I do not think she spread the story through the city. In spite of our spats, she was always loyal to the family. I know I did not spread the story. Nevertheless, it did spread, which meant it must have spread from the lips of Stephen the Persian, boasting of the power he wielded. Perhaps he made himself feared with such tales; he surely made himself hated. And, as my mother had warned me, he made me hated, too. We both paid the price for it a few years later.

***

"Emperor, have mercy!" The fat little man- John, his name was- arose from his prostration with a wail like that of a distraught mourner in a funeral procession. "Have mercy on the pitiful island of Cyprus!"

He was the archbishop of Cyprus. Even so, having learned that anyone coming before the Emperor of the Romans on his throne will make a small problem seem large and a large one seem the end of the world, I discounted at least half that anguished wail. What remained after such discounting, though, was enough to concern me. "Have mercy on Cyprus?" I said, raising an eyebrow. "I thought I have had mercy on Cyprus, arranging for the taxes from the island to be shared between us and the followers of the false prophet. The island has had no share of fighting ever since."

"Not no fighting, Emperor- less fighting," John said. "Your armies and those of the Arabs' miscalled commander of the faithful do not clash there, but s trife between their villages and ours remains. And we Christians there have to pay a tax for the privilege of practicing our true and holy faith."

"Do they make you pay that tax over and above their half of what they collect? Or is it part of that half?" I asked, knowing the deniers of Christ made their Christian subjects pay that tax through all the lands they ruled.

John's face twisted; he must have hoped I would not ask that question. "As part of their half of the total tax to be paid," he said unwillingly.

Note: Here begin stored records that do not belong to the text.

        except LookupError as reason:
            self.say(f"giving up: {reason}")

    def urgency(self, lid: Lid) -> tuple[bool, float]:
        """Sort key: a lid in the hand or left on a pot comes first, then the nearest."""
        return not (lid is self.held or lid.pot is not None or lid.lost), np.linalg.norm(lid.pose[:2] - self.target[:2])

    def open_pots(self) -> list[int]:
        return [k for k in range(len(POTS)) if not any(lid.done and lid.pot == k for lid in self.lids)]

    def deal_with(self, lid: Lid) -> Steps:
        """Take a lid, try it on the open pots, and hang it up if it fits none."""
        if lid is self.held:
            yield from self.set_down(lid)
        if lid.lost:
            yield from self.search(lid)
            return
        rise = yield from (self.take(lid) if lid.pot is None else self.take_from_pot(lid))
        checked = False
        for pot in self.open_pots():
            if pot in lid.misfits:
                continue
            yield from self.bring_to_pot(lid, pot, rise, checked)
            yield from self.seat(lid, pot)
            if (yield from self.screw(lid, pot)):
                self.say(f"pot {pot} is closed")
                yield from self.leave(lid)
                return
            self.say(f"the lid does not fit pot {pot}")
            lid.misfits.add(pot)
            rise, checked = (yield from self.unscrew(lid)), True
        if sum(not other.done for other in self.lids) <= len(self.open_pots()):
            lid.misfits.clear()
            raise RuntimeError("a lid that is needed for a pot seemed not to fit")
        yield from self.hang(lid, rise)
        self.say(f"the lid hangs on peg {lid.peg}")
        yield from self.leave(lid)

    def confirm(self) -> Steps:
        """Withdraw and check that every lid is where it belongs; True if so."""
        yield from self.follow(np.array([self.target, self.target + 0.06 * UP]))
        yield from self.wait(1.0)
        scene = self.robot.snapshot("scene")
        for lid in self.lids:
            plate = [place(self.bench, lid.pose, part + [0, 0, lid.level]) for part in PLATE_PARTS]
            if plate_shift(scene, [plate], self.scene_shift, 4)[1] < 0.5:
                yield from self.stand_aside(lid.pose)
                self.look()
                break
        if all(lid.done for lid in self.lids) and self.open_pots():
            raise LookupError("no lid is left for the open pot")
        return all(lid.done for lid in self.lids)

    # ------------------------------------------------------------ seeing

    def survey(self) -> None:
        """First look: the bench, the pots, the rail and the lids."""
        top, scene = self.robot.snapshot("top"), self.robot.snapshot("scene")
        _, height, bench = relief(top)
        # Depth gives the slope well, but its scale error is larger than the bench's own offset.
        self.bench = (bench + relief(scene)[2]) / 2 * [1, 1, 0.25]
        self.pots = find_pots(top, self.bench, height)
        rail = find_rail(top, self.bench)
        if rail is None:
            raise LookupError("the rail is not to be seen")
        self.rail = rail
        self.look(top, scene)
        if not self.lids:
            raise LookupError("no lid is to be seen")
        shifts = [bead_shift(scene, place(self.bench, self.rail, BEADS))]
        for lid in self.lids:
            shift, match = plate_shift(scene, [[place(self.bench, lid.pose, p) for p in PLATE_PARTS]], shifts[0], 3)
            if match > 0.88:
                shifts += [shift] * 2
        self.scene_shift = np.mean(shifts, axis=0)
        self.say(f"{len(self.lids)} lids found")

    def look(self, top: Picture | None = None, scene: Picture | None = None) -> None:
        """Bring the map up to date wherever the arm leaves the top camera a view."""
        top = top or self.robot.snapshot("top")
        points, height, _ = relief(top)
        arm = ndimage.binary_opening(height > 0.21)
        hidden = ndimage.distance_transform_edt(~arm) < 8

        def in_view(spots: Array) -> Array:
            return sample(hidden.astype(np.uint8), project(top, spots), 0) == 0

"Idiot!" I shouted, and he blanched. "Blockhead! Imbecile! Cretin! Dolt! For a tax which he is within his rights to levy, you want me to go to war with Abimelekh?"

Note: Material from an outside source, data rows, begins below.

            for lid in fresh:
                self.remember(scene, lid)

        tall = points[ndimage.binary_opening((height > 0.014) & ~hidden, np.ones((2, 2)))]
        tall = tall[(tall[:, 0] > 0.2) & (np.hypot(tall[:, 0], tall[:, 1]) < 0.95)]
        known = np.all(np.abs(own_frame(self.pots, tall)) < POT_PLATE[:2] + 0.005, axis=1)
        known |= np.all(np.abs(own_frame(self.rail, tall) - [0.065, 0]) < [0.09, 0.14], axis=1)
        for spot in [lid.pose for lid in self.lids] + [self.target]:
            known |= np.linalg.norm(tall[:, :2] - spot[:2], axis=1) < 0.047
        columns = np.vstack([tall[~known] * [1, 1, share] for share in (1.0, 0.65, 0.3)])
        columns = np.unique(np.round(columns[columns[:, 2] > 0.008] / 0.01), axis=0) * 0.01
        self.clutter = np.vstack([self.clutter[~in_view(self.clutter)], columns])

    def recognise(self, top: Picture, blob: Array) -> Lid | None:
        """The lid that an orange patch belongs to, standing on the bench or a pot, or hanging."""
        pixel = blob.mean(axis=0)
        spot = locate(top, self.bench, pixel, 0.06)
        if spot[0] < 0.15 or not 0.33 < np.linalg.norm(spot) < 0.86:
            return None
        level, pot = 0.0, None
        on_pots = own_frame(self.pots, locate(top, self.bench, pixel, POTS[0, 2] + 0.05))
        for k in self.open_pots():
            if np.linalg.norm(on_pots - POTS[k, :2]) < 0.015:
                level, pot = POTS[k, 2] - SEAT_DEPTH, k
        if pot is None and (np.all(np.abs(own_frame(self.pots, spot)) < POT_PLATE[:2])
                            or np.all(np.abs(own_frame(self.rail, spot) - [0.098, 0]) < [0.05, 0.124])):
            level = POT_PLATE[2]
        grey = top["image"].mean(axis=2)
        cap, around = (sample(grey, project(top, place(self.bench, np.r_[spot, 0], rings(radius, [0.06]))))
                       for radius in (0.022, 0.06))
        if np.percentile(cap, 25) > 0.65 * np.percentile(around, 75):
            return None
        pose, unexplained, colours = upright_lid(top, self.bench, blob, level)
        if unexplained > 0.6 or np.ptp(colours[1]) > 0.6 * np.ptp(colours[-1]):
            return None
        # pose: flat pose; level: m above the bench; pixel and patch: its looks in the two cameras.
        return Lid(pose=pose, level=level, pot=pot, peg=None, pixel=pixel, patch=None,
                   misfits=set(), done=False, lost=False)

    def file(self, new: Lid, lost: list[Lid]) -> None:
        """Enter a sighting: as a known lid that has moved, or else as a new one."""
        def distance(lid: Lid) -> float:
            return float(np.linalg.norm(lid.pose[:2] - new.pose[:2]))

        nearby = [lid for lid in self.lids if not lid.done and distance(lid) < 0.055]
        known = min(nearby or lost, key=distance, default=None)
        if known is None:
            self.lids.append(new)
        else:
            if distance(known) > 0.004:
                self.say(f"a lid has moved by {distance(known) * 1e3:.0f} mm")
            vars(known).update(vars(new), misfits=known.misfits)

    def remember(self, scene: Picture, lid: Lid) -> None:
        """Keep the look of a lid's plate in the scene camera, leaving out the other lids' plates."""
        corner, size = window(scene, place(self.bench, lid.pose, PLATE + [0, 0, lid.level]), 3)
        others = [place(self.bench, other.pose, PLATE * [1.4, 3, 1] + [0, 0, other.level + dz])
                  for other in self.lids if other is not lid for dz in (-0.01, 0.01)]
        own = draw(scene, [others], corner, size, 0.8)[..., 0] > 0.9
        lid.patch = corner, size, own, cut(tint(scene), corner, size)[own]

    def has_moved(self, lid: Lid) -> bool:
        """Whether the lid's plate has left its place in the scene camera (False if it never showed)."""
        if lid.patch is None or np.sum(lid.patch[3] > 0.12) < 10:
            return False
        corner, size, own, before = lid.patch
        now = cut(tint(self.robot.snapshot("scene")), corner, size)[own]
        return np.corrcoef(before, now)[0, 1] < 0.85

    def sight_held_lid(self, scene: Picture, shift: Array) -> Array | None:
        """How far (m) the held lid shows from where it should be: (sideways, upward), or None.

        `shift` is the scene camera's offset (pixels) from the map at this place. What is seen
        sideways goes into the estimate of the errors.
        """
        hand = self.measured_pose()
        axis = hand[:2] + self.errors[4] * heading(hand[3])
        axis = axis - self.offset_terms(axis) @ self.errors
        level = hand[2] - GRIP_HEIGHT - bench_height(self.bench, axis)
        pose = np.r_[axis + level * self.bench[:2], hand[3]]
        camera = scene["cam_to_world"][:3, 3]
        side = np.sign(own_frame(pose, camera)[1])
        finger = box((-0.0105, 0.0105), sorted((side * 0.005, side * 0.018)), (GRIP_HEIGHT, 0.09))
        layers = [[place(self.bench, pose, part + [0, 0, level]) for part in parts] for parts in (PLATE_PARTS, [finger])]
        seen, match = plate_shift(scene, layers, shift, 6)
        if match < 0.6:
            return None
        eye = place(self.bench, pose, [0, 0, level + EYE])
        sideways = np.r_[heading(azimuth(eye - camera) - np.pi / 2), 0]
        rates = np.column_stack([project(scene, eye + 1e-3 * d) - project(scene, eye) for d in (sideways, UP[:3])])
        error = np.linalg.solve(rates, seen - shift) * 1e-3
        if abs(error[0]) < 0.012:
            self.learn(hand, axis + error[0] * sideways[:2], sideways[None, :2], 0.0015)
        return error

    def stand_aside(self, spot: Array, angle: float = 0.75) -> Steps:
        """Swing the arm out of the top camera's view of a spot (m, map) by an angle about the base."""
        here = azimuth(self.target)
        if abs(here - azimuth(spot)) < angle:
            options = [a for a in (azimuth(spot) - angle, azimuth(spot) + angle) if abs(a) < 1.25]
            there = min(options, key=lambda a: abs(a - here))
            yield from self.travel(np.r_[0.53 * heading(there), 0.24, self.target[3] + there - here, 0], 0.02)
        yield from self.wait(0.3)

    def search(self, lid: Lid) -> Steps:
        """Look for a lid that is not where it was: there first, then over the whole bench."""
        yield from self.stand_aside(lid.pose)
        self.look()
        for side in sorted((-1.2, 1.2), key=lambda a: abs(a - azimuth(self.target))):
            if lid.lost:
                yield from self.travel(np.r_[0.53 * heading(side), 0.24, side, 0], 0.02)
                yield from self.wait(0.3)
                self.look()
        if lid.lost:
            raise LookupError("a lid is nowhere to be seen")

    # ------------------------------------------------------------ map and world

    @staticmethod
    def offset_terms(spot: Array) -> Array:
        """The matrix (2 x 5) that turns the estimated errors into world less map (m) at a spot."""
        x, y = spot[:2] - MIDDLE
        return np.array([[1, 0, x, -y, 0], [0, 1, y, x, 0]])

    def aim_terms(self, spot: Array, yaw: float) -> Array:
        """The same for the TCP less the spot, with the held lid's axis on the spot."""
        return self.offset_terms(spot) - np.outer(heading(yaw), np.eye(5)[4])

"And for the harassment our villages endure, yes," John said.

"It is not enough, not close to enough," I told him. "Begone! Since you are in a Christian land here, go to the church of the Holy Wisdom and thank God for my mercy in not sending you home with stripes on your back. And while you are there, pray to God to grant you some of His wisdom, for plainly you have not got enough of your own."

He fled. Some of the oldest courtiers had served since the last days of my great-great-grandfather's reign, nearly half a century before. They united in telling me they had never seen anyone withdraw from the imperial presence so precipitously. "Anybody'd think he'd been struck with the urgent squats," one of them said, chuckling.

I froze him with a glance, whereupon he withdrew from my presence almost as fast as John the Cypriot had done. I remembered too well how my father had died. At the next imperial audience, the old fool did not attend me, pleading an indisposition. I sent word that the longer he remained indisposed, the happier I would be. He never returned to court, and died the following year. His funeral, for that of a man of such high rank, was remarkably ill-attended.

John soon went back to Cyprus, sadder and probably not wiser. His pleas, even if I could not honor them, left me thoughtful. If I resettled the Cypriots on territory definitively Roman, I could gather for myself all the taxes they yielded, sharing none with Abimelekh. Since the treaty between us said not a word about such resettlement, I would have been within my rights to do so.

But the time was not yet ripe. The war with the Bulgars might well have continued into the following campaigning season, and I did not wish to embroil myself with them and with the followers of the false prophet at the same time. So long as Abimelekh paid his tribute as he should, Cyprus would have to wait.

Not long after John had returned to Cyprus, the ecumenical patriarch Paul approached me, saying, "Emperor, your piety is renowned among Christians throughout the civilized world."